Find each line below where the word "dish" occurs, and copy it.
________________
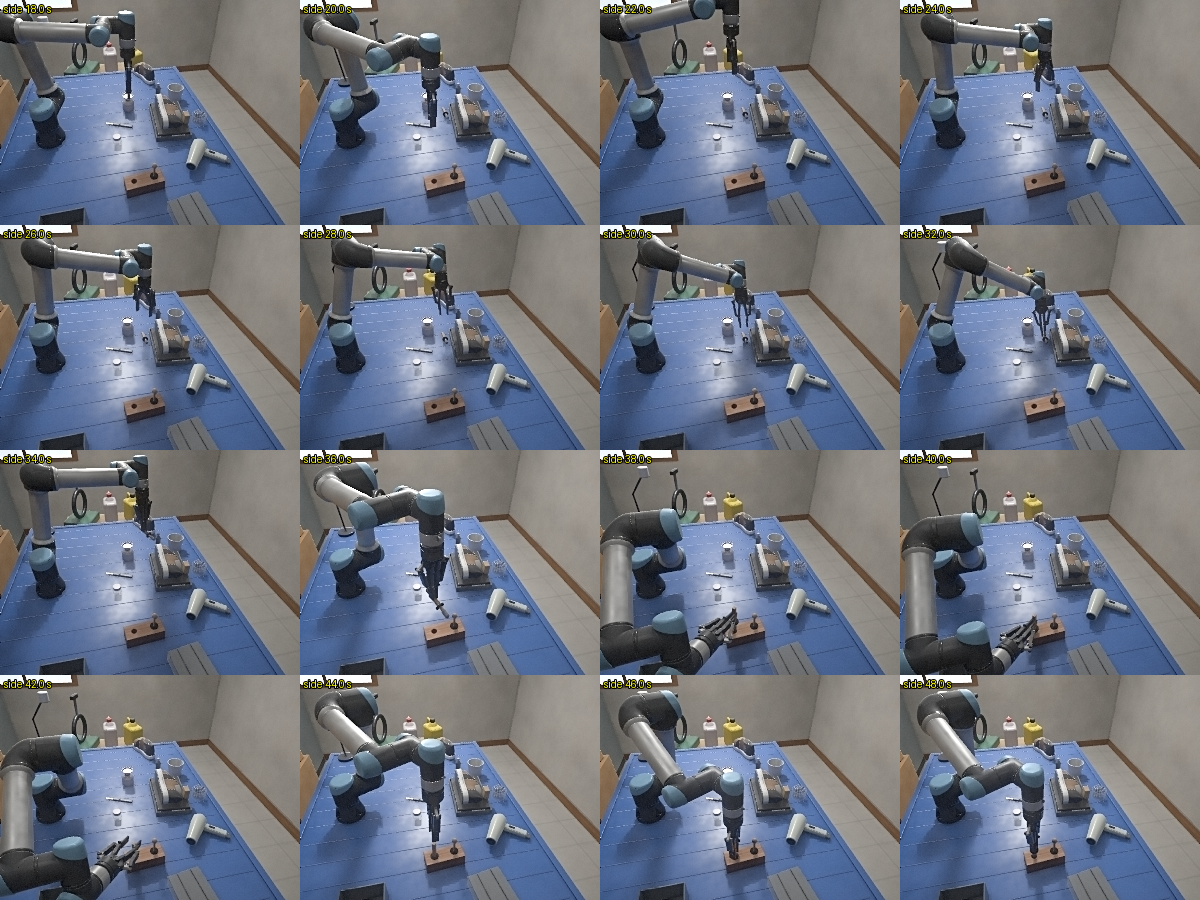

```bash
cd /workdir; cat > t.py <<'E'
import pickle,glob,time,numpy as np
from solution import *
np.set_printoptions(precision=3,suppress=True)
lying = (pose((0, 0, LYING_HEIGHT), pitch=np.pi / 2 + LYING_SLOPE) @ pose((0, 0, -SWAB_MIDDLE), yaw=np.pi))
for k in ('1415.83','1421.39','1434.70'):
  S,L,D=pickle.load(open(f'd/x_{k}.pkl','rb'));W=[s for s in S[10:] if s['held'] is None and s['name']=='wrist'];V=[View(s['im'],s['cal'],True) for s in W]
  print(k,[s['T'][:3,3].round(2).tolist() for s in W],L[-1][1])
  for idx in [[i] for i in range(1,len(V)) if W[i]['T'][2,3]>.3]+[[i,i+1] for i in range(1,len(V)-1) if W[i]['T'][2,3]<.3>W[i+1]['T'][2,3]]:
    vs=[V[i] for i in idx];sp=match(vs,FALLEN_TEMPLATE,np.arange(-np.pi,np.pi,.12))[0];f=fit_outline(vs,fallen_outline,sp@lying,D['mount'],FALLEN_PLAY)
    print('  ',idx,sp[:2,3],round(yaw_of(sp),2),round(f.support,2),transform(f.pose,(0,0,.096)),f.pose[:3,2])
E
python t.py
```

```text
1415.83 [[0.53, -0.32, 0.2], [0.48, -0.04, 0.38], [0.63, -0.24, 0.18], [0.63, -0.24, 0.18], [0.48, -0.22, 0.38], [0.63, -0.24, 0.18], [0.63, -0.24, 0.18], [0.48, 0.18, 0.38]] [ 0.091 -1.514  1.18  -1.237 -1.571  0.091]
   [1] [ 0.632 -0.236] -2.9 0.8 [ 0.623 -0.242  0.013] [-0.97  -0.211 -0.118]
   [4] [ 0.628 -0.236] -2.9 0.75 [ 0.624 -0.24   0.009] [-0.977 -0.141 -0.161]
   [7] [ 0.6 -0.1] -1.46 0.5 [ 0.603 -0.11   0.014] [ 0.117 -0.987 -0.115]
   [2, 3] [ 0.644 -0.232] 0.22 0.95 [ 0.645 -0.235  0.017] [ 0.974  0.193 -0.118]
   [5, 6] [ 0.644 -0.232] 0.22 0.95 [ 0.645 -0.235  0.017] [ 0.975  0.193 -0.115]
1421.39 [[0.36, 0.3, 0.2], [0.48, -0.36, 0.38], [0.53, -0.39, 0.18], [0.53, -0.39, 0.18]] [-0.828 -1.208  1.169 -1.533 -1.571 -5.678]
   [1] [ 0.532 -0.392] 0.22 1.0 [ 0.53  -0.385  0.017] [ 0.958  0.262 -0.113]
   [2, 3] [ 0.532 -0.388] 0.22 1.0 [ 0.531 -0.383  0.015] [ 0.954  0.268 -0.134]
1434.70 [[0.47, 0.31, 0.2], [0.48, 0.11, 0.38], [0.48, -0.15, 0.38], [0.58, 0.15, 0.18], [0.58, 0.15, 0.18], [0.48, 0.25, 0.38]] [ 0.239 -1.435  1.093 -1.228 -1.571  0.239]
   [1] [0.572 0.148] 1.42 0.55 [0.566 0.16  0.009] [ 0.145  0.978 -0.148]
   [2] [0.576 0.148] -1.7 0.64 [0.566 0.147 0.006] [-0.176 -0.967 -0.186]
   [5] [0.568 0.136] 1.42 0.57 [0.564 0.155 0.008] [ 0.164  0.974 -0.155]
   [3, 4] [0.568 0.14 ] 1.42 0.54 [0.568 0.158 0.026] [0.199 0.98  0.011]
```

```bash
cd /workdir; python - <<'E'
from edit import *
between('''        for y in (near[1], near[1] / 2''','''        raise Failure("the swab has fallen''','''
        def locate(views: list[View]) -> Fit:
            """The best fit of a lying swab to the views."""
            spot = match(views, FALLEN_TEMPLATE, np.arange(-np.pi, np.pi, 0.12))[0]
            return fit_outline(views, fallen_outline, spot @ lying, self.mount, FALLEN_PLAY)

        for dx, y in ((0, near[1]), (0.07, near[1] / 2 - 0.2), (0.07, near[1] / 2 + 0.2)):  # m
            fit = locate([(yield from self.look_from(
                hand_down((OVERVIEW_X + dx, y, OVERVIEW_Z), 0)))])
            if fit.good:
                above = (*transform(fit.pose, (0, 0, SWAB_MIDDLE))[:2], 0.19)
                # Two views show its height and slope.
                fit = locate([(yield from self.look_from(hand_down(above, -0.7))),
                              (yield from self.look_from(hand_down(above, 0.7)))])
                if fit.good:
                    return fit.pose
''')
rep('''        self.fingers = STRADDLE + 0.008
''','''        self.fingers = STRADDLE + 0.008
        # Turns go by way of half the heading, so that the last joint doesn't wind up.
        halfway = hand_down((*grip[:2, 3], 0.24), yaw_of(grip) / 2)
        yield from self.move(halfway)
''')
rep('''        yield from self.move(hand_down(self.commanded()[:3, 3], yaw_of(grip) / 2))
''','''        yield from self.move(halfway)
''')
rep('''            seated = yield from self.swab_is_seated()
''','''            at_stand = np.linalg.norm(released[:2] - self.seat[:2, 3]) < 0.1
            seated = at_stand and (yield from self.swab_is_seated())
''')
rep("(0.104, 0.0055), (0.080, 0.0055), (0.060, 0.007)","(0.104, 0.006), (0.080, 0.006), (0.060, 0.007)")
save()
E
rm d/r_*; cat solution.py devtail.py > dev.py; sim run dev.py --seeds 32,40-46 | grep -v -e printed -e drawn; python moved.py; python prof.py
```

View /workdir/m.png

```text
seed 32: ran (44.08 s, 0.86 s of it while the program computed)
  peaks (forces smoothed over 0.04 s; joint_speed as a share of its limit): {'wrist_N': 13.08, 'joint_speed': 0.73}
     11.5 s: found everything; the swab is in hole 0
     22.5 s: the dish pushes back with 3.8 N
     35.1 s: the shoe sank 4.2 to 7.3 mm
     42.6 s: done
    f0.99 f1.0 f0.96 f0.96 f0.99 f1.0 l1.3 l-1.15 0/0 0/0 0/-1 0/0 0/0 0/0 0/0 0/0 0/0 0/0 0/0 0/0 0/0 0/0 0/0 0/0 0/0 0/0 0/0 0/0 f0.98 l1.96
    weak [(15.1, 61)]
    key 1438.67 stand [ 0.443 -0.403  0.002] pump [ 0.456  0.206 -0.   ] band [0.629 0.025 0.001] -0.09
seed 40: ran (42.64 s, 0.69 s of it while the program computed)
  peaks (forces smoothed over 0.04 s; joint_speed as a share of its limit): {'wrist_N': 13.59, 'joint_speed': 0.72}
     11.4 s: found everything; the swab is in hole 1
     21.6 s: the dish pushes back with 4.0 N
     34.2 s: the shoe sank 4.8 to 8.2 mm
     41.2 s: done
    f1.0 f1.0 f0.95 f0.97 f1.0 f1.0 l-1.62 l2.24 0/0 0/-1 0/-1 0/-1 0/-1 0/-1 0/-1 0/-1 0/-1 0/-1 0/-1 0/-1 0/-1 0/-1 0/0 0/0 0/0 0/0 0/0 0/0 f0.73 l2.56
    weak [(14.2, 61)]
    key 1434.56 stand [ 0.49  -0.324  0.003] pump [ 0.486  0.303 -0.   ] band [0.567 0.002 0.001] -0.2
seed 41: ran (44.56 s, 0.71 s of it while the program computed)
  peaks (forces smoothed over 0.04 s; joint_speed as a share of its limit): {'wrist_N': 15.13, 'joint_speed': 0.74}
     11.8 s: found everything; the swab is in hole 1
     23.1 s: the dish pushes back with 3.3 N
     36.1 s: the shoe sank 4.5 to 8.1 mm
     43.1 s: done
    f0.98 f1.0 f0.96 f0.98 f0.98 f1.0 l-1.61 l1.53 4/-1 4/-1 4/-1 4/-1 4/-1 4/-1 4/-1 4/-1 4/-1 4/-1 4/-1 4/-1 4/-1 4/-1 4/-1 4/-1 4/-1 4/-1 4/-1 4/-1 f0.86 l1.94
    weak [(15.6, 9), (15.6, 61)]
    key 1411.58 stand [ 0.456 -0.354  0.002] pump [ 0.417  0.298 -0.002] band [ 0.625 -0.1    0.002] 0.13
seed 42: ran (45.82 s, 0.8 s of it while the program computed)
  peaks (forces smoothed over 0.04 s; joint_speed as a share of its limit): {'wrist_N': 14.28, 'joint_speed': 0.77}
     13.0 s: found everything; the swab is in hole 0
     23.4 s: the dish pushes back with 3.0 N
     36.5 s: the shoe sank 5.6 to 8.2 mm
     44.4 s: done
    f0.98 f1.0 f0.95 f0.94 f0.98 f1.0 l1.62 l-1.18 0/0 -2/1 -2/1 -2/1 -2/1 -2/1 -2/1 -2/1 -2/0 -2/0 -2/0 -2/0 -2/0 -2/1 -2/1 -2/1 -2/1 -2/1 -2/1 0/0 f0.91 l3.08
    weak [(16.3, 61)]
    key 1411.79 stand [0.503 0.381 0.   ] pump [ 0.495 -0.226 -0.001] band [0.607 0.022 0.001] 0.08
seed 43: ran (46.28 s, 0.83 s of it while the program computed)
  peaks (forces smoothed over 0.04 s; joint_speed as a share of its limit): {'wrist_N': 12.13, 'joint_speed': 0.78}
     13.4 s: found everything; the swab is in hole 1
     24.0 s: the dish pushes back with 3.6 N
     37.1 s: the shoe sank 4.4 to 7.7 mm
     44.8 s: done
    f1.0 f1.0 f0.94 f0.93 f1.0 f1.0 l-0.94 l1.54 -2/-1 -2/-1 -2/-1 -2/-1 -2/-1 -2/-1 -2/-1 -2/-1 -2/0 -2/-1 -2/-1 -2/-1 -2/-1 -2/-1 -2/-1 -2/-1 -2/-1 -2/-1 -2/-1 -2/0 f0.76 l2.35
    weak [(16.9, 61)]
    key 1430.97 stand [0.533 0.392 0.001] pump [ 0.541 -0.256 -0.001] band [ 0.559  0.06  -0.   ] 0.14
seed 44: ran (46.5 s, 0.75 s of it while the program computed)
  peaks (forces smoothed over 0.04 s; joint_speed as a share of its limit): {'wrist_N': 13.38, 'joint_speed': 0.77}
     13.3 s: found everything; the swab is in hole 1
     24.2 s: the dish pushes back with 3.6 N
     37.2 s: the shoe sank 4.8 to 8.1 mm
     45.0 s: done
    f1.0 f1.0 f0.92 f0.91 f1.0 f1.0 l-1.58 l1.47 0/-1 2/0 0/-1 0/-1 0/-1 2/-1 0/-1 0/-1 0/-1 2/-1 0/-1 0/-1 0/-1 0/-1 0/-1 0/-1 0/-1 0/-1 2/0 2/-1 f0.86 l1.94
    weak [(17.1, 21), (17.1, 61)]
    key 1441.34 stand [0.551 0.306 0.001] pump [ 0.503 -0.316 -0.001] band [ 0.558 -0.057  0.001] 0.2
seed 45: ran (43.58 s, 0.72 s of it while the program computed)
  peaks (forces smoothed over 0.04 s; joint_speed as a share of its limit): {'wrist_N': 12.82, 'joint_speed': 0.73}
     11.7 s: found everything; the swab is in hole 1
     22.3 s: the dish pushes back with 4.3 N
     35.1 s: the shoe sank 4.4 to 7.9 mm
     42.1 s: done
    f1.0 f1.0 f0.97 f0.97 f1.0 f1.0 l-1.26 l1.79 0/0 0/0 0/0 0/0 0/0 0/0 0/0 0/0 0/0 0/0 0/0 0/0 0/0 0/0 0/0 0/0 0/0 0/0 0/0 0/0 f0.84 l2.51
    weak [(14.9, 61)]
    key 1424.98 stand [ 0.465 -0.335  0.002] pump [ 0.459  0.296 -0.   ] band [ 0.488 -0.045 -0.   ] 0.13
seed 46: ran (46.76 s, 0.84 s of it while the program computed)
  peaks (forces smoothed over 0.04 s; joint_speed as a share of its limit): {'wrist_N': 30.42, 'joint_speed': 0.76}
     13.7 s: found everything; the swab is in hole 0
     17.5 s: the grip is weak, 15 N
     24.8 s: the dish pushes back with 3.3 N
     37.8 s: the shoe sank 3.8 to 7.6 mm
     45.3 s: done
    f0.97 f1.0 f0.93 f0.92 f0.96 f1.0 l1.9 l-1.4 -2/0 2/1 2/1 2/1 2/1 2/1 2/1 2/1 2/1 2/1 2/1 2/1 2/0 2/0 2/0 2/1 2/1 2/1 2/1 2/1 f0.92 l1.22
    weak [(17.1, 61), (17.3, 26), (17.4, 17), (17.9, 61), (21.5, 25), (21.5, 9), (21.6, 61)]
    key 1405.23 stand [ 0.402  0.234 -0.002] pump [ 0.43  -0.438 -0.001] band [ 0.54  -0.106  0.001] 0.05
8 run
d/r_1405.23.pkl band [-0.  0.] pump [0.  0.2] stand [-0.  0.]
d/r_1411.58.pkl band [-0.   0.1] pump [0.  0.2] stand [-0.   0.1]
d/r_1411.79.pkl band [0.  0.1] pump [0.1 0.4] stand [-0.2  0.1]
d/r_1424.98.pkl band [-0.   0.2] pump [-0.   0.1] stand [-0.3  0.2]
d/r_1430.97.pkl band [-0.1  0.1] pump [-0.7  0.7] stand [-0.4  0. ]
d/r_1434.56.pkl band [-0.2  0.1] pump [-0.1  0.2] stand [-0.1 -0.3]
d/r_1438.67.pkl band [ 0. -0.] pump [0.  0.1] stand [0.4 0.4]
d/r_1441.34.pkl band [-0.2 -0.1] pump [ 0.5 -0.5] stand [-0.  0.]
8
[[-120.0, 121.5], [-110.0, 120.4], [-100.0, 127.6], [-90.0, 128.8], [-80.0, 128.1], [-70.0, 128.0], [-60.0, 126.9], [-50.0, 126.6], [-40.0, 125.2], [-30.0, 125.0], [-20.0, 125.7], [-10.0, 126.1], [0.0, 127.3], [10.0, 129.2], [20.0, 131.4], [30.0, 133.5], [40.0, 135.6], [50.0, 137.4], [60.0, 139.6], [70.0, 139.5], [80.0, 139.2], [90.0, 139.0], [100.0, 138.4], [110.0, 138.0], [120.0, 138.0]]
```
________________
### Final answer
     22.5 s: the dish pushes back with 3.8 N
     21.6 s: the dish pushes back with 4.0 N
     23.1 s: the dish pushes back with 3.3 N
     23.4 s: the dish pushes back with 3.0 N
     24.0 s: the dish pushes back with 3.6 N
     24.2 s: the dish pushes back with 3.6 N
     22.3 s: the dish pushes back with 4.3 N
     24.8 s: the dish pushes back with 3.3 N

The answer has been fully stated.